FILE PHOTO: A company logo is pictured outside a branch of WH Smith in Manchester, northern England.

(Reuters) - WH Smith said on Wednesday it expects to burn up to 20 million pounds a month in cash until March, eating into its remaining resources as it strives to ride out Britain's latest round of stringent coronavirus lockdowns.

The company, whose shops selling newspapers, sweets and crisps are a fixture of UK high streets, hospitals and airports, said it had performed better than expected in the run up to Christmas, generating cash from its businesses.

The retailer also said that its forecasts for its cash position by March were in line with earlier expectations, and that it now had around 340 million in funds available including 90 million cash on account and some 70 million in restructuring and other dues.

The COVID-19 pandemic has kept people indoors under strict restrictions and depleted both domestic and international travel, hammering revenue from WH Smith's network of hundreds of small kiosks and stores.

Sales from its travel business for the 20 weeks to Jan. 16 were just at 37% of the levels during the same period in 2019, leading to overall sales for WH Smith at 59% of the year-ago period.
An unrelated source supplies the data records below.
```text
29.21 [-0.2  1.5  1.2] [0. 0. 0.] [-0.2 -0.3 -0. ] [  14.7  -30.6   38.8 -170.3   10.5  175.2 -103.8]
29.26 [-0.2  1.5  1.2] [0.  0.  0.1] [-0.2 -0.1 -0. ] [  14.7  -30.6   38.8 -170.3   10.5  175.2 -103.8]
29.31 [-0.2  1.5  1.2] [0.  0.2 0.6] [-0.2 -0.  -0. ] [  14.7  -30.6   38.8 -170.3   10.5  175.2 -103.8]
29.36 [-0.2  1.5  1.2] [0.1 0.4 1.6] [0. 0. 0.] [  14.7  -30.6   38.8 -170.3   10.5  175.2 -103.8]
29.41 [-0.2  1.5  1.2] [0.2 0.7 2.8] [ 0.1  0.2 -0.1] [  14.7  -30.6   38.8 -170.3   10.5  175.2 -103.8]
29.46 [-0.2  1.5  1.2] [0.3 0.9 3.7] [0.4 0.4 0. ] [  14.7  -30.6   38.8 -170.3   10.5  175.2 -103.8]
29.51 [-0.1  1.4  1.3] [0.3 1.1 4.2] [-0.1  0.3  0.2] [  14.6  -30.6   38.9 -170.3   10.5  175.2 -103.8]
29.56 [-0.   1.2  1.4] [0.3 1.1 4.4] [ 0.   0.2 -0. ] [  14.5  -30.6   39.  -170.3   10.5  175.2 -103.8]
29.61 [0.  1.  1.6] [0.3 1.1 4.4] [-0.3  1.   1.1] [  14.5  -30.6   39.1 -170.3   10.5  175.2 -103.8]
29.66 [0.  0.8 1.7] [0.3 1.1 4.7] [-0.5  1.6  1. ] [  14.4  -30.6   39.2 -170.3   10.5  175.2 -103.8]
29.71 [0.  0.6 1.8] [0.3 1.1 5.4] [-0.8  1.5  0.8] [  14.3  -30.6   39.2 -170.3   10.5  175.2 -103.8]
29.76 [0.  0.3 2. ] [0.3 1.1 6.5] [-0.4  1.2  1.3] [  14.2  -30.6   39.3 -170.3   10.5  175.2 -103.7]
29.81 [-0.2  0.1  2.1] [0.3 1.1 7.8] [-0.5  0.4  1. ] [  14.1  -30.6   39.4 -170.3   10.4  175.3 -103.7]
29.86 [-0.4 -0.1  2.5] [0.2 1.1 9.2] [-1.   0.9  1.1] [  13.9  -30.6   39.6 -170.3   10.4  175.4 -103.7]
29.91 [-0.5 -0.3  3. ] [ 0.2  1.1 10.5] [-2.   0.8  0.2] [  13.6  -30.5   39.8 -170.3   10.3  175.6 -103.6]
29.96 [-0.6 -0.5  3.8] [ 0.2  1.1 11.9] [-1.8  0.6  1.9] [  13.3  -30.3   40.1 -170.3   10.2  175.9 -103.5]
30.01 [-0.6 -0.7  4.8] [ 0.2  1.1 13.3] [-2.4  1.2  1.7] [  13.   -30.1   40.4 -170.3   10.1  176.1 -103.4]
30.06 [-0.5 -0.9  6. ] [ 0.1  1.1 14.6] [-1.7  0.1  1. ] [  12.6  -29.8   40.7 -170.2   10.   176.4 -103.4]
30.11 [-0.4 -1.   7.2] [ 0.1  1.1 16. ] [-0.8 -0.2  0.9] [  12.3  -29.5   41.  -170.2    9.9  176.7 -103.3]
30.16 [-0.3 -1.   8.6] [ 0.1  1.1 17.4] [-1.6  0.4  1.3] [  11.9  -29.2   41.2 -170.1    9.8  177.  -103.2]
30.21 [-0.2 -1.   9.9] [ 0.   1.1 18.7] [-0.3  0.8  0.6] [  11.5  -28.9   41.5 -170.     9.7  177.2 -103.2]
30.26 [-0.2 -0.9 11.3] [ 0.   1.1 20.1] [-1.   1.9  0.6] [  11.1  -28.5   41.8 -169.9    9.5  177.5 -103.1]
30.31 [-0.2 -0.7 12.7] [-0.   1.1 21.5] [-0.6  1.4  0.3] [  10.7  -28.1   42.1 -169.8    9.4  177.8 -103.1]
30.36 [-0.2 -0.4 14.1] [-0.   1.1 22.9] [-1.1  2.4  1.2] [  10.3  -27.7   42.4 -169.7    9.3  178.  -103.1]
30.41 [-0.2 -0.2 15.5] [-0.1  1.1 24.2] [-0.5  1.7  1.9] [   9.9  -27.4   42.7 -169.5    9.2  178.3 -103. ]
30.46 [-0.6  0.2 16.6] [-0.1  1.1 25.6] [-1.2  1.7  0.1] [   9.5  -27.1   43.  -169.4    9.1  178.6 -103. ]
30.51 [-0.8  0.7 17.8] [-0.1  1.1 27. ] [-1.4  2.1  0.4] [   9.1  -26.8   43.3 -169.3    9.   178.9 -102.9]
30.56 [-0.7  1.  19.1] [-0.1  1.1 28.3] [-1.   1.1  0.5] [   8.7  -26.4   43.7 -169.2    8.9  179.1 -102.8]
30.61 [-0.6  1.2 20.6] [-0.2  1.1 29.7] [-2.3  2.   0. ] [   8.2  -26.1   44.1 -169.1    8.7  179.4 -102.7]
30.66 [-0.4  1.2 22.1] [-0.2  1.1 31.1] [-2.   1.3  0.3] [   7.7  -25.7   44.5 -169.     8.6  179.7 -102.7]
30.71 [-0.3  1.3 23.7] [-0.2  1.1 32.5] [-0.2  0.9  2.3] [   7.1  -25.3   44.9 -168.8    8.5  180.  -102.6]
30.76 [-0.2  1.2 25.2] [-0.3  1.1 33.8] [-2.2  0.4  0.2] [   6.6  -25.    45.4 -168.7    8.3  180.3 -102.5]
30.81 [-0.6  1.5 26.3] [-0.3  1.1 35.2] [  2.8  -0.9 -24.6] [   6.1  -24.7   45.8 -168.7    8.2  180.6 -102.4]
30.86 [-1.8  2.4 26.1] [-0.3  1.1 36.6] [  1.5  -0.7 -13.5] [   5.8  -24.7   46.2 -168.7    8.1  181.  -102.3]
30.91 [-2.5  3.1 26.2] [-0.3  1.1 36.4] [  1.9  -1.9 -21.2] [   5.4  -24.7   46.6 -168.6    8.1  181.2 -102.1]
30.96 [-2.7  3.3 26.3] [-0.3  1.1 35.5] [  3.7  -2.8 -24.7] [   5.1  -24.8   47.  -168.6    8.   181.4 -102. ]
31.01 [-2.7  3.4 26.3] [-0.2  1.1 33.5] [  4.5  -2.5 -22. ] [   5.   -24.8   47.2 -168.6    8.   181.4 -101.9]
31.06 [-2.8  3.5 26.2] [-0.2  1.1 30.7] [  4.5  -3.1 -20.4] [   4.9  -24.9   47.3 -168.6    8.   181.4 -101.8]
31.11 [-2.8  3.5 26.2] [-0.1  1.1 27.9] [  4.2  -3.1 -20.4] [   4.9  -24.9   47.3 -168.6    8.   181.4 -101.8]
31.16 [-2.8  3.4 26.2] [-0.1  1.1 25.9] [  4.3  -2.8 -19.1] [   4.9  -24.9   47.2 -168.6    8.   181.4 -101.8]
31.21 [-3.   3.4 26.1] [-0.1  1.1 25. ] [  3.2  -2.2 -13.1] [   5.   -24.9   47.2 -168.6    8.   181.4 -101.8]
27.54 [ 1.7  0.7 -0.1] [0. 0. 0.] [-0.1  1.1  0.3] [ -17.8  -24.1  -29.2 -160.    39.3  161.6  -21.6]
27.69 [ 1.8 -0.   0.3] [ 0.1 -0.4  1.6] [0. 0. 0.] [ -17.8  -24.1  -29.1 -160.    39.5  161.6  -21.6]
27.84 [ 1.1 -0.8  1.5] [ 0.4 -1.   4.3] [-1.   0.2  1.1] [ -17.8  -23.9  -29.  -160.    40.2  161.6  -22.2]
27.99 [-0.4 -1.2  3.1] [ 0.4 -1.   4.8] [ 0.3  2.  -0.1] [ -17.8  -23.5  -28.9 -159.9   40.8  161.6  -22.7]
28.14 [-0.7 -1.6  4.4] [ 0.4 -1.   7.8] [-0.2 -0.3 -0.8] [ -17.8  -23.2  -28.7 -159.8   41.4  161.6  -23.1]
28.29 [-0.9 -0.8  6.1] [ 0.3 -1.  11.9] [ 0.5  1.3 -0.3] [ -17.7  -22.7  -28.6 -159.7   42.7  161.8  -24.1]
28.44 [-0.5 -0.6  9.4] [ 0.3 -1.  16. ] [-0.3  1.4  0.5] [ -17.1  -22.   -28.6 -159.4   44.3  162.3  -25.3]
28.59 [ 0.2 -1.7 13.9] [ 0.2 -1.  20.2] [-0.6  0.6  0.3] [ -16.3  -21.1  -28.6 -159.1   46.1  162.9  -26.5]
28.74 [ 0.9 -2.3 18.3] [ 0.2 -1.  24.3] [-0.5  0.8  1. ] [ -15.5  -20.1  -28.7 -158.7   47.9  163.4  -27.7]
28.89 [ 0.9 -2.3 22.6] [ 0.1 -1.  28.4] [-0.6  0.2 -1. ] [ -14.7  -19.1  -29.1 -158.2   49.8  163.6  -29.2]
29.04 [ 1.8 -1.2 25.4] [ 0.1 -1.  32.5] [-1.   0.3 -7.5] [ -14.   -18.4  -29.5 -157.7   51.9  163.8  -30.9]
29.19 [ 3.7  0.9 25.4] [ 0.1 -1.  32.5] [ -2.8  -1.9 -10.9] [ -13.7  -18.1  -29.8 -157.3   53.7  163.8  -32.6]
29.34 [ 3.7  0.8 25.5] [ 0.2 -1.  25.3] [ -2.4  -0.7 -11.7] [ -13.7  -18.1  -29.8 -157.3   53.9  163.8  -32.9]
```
Revenue from WH Smith's high street business, however, stood strong at 87%, the company said.

Founded more than 200 years ago as a news vendor in London, WH Smith has been expanding its footprint to offset pressure, and the North American market, its second biggest, has shown quicker recovery because of higher volumes of domestic travel, the retailer said.

The company also said it had not used the 300 million pounds of aid it had received from the British government and said the financing facility was being reviewed.

Furthermore, WH Smith said it has not seen any disruption from Britain's exit from the European Union, and does not anticipate major challenges to imports.